People or businesses without those records can therefore struggle to demonstrate their ability to repay even when their underlying finances may support a loan.
AI systems capable of analysing alternative sources of financial information could give lenders another way of assessing that risk.
Malhotra said the technology has the potential to help financial institutions improve efficiency, manage risk and extend access to financial services.
But the RBI is also demanding safeguards around its use.
Banks are expected to maintain an inventory of the AI systems they operate and establish governance policies approved at board level.
Financial institutions should also be able to explain automated decisions that have significant consequences for customers.
That requirement is particularly important in lending, where an opaque automated decision could affect someone’s ability to obtain credit without giving them a clear understanding of why they were rejected.
The central bank also wants AI systems to be tested before deployment and monitored after they begin operating.
Meaningful human oversight should remain in areas where an automated error could cause significant harm.
Malhotra highlighted several risks associated with greater use of AI in finance, including biased decision-making, lack of transparency, privacy concerns, cybersecurity threats and dependence on external technology providers.
Those concerns are becoming increasingly important as banks and other financial institutions introduce AI into areas previously handled predominantly by employees.
Credit assessment is potentially one of the most consequential applications.
Used effectively, AI could allow banks to consider evidence that conventional lending models overlook and potentially make finance available to viable borrowers who would otherwise be rejected.
Poorly designed systems, however, could reproduce existing biases or introduce new ones while making it more difficult for customers to challenge decisions.

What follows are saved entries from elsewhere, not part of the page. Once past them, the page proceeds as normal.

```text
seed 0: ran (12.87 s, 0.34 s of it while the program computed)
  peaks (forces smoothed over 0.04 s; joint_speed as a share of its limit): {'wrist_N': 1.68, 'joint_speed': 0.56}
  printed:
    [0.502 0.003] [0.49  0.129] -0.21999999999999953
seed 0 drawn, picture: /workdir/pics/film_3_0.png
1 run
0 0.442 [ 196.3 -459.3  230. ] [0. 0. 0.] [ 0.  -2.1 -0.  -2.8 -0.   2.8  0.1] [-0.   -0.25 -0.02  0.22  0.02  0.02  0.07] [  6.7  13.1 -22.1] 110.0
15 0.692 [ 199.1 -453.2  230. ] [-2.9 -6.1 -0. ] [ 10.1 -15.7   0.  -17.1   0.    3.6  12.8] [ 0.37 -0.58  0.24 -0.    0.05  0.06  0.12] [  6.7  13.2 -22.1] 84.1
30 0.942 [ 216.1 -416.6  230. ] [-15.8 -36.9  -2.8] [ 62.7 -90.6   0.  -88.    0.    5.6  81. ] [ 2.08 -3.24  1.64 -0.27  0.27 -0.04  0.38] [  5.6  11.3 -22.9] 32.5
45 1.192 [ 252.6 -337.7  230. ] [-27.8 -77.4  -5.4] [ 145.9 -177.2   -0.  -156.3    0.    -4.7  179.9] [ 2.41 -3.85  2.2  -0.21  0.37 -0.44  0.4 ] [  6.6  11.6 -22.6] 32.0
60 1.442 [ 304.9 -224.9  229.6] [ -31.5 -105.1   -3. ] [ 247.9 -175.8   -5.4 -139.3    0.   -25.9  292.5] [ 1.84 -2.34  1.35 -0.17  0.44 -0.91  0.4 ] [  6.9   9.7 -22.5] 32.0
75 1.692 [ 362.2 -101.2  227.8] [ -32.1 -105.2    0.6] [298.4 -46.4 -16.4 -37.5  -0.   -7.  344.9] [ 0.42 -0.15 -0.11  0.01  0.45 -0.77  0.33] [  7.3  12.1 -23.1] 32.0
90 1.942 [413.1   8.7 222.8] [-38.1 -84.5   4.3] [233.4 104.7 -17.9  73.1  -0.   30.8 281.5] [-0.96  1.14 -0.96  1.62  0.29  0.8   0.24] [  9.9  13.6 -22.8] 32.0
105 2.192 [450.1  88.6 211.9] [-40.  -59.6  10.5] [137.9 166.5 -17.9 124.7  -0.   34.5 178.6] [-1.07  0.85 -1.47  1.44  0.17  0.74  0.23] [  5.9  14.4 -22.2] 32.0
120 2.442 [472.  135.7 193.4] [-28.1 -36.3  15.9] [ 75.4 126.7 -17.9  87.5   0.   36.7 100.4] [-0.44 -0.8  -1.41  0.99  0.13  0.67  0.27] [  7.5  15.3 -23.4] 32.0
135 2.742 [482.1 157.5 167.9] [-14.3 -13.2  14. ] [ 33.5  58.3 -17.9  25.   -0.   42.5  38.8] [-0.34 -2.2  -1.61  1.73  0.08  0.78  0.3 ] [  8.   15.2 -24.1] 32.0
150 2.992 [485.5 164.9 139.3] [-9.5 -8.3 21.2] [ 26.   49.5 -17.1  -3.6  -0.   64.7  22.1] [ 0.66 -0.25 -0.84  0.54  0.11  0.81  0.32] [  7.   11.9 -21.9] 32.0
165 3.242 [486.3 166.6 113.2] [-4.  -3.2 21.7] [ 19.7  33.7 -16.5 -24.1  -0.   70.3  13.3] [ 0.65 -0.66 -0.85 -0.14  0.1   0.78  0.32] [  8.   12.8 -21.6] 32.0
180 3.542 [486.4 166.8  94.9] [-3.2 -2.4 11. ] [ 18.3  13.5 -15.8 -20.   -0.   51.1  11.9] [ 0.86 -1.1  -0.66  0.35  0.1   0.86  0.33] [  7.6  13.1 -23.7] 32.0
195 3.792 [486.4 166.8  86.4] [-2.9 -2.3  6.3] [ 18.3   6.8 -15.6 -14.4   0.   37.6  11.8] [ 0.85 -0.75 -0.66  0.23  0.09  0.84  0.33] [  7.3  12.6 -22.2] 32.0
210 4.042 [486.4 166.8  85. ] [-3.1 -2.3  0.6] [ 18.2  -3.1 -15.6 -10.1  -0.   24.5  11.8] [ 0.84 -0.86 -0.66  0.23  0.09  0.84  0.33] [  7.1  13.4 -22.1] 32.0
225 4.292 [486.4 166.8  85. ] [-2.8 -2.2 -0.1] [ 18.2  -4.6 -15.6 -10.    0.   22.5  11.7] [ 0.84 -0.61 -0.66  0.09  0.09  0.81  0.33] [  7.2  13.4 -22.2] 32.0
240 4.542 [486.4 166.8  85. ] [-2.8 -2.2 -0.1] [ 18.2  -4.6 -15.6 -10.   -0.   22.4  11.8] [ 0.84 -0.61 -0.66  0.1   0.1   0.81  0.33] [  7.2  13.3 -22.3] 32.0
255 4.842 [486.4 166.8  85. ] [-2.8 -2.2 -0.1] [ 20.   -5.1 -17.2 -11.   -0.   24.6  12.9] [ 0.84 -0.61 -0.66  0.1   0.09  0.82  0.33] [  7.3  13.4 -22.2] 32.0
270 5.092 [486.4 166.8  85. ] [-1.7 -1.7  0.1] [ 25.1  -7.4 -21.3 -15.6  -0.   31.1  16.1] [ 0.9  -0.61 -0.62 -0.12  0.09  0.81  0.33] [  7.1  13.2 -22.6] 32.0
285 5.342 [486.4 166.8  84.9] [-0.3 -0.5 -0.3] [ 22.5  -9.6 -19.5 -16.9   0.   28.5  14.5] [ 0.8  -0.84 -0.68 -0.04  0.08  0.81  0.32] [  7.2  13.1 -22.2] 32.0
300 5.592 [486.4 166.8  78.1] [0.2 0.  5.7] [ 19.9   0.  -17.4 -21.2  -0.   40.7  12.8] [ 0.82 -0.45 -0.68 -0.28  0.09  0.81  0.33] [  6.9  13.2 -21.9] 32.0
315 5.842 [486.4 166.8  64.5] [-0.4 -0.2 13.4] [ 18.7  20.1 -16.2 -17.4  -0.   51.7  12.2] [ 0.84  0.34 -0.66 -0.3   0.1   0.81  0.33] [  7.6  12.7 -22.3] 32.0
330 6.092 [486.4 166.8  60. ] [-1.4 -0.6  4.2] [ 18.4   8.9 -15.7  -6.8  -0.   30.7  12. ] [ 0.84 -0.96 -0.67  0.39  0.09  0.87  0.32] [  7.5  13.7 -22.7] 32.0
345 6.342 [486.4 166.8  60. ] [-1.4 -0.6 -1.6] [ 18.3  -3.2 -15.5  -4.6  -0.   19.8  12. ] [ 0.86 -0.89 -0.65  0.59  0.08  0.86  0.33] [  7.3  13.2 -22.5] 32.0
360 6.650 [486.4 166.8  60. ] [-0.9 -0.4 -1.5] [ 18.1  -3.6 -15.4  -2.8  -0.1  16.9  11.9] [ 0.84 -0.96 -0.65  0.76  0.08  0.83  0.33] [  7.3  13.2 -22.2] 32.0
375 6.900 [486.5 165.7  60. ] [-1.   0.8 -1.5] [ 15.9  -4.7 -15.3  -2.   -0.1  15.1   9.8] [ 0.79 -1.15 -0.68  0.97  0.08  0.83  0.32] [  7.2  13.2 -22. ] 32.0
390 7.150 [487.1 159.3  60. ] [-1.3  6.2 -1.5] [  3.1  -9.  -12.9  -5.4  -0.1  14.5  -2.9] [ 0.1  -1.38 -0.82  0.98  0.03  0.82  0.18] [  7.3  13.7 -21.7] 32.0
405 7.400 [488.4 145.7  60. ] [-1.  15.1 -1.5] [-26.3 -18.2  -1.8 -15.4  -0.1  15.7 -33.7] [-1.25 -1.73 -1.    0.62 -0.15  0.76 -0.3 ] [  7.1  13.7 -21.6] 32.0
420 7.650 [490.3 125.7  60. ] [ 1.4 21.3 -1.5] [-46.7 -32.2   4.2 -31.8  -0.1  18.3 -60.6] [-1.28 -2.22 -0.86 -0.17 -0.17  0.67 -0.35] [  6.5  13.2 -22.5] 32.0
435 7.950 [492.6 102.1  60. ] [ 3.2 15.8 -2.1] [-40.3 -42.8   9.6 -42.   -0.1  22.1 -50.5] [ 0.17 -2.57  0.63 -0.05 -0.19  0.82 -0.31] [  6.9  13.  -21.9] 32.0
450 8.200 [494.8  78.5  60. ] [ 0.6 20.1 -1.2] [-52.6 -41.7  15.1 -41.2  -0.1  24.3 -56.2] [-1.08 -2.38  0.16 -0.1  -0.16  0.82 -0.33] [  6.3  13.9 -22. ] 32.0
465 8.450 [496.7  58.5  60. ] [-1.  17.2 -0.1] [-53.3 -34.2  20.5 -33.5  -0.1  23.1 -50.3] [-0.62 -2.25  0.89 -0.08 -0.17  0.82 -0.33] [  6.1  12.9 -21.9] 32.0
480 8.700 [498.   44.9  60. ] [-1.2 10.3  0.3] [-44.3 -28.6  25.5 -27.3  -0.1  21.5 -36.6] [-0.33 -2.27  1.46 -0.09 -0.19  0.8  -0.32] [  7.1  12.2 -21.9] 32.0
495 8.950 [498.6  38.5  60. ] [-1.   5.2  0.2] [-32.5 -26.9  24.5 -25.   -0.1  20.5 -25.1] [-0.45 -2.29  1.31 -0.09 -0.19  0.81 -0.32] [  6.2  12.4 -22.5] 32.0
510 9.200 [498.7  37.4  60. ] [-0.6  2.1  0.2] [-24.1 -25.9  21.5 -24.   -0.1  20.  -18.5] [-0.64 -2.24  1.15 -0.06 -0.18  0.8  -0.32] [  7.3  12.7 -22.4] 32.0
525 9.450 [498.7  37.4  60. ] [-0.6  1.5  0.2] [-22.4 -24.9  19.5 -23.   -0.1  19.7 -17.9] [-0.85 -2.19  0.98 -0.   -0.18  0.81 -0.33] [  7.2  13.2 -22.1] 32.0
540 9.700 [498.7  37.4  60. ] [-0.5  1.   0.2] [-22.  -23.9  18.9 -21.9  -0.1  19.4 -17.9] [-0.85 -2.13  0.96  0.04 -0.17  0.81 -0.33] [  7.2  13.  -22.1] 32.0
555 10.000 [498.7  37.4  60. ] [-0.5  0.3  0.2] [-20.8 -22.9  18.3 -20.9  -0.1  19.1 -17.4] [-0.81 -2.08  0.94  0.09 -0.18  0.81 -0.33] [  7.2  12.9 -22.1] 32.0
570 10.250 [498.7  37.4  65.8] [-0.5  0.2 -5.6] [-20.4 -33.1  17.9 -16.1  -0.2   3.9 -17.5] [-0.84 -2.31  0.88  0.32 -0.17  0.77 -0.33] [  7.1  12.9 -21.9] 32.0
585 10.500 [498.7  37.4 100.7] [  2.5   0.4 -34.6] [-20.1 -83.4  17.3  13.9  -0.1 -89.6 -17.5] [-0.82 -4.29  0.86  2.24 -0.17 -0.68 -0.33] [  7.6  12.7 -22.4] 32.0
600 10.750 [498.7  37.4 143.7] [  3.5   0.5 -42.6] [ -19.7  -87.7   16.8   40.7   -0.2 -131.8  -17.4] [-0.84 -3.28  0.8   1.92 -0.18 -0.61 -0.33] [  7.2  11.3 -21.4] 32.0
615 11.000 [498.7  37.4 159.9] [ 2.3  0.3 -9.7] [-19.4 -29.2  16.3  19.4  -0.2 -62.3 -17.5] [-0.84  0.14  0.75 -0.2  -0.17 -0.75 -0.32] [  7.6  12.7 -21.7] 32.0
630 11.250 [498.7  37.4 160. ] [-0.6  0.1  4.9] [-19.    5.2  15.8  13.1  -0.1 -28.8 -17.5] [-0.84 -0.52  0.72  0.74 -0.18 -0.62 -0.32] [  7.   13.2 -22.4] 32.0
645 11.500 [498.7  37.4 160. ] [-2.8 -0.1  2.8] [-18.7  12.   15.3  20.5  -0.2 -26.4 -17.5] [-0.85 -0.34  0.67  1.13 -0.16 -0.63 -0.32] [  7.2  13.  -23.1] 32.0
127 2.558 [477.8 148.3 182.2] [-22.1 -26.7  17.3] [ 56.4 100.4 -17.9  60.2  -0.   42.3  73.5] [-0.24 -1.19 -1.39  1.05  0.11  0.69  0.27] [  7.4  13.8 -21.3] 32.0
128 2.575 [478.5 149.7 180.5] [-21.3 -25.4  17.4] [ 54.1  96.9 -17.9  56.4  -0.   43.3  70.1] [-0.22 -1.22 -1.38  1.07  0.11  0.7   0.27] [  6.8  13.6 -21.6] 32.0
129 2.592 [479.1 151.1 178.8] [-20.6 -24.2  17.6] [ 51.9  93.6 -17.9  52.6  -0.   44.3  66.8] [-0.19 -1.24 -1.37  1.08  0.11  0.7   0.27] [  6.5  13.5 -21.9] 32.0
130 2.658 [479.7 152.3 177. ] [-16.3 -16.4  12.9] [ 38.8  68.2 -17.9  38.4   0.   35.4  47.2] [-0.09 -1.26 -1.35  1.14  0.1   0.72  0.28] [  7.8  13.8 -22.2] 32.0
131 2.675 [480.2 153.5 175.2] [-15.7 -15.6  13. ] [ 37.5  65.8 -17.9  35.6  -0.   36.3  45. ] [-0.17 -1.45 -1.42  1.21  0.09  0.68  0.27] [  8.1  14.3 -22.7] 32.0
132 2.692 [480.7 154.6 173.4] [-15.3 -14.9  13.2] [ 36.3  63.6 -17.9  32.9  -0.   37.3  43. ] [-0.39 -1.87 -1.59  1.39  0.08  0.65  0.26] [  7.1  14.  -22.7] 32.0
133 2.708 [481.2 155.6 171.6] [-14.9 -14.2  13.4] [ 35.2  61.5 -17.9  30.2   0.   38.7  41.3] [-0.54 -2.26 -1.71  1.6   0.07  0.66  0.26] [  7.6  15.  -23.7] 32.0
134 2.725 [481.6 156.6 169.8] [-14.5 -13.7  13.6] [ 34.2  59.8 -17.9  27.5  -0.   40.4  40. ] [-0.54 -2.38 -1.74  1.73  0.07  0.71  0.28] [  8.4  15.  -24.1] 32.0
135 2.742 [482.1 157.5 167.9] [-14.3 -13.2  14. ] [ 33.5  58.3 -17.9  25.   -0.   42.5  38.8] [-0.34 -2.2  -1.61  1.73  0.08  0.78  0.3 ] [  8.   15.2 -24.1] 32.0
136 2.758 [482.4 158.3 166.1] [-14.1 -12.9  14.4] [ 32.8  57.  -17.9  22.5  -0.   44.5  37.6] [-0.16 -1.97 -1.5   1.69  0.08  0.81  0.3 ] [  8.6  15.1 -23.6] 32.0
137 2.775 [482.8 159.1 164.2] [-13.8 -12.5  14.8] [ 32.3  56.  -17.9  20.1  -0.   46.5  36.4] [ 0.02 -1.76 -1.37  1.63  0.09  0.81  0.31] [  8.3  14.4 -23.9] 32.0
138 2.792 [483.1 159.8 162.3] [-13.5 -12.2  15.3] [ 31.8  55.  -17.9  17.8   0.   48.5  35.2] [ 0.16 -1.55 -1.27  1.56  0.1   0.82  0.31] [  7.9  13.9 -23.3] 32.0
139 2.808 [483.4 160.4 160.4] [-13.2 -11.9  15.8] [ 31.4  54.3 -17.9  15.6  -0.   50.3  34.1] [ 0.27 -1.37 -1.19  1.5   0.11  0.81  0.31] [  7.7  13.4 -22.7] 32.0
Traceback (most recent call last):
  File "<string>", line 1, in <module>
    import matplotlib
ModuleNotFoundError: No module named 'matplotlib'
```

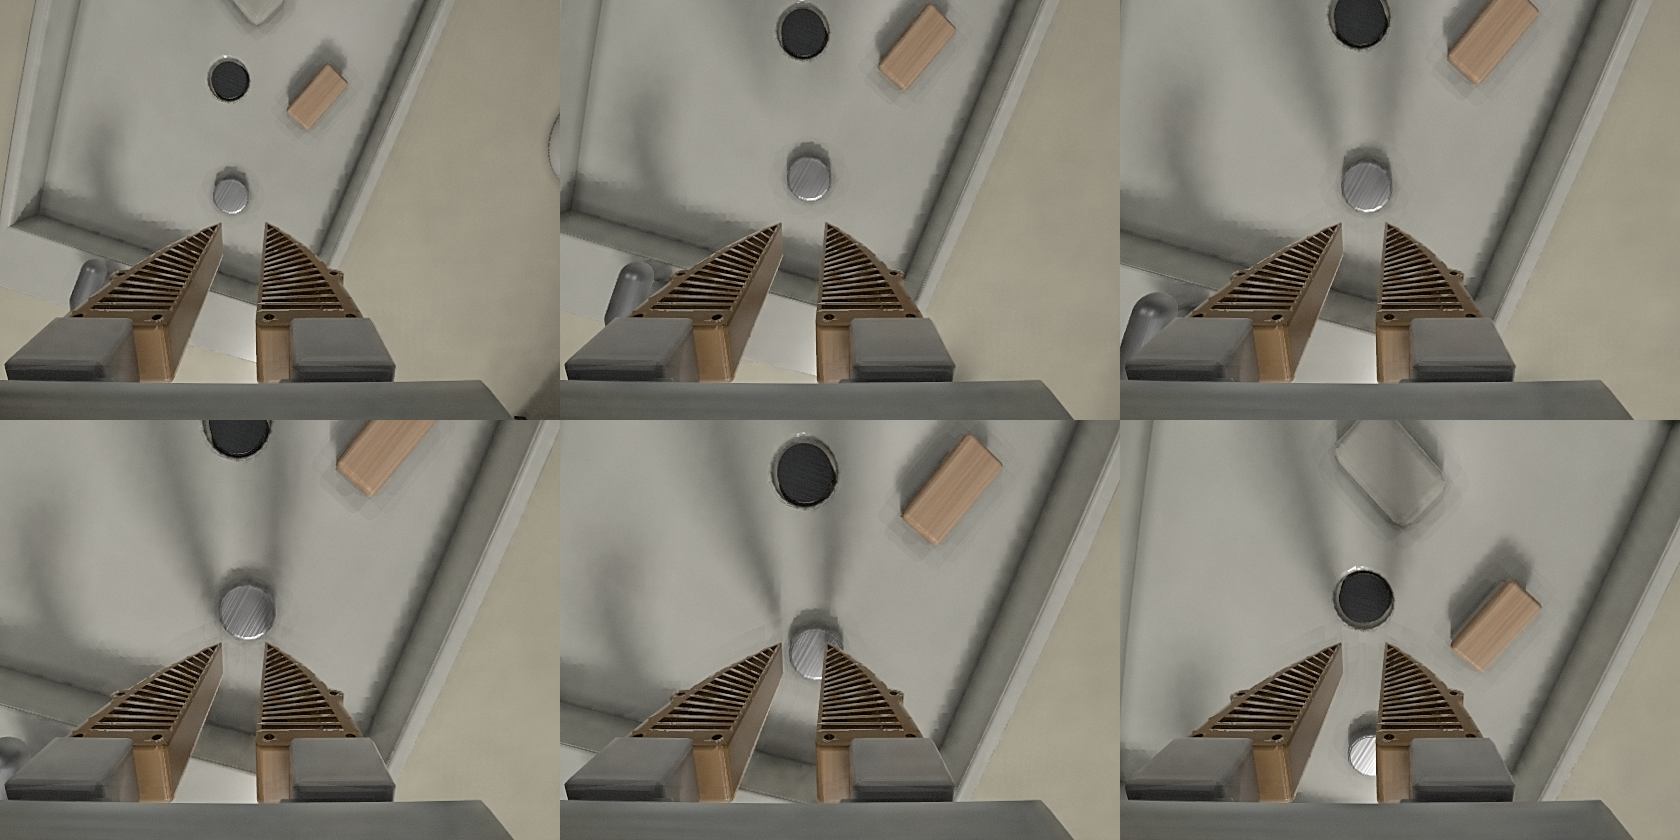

The RBI’s approach therefore combines encouragement to adopt the technology with requirements for accountability, testing and human oversight.
Although the initiative is focused on India’s banking system, the underlying issue is becoming increasingly relevant internationally as financial institutions consider how far AI should be allowed to influence decisions over who receives credit.
For banks, regulators and borrowers, the question is moving beyond whether AI will be used in lending towards how those systems should be governed when their decisions have real financial consequences.